Weak recommendation, low- or very-low-quality evidence, Grade 2C Uncertainty in the estimates of benefits, risks, and burden; benefits, risk, and burden may be closely balanced Evidence for at least one critical outcome from observational studies, case series, or RCTs, with serious flaws or indirect evidence Other alternatives may be equally reasonable.
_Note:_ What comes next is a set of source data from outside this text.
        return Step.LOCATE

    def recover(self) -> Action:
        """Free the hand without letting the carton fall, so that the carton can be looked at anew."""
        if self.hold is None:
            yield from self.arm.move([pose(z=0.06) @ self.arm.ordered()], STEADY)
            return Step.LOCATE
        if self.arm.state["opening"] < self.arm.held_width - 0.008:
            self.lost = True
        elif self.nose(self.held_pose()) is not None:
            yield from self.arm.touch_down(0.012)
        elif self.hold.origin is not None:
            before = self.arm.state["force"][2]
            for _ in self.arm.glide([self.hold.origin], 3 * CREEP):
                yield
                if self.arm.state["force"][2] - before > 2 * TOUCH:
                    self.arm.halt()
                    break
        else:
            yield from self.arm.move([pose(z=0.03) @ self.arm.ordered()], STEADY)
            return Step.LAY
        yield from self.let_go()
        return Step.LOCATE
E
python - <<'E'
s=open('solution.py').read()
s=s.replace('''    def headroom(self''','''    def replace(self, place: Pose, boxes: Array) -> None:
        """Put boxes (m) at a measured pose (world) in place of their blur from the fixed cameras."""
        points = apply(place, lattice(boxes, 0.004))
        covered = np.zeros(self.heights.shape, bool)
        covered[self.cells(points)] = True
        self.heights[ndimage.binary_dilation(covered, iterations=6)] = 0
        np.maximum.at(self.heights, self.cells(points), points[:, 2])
Higher-quality research is likely to have an important impact on confidence in the estimate of effect and may well change the estimate

*The guideline developers use the wording recommend for strong (Grade 1) recommendations and suggest for weak (Grade 2) recommendations.

Clinical Algorithm(s)

None provided

Evidence Supporting the Recommendations

Type of Evidence Supporting the Recommendations

The type of supporting evidence is identified and graded for each recommendation (see the "Major Recommendations" field).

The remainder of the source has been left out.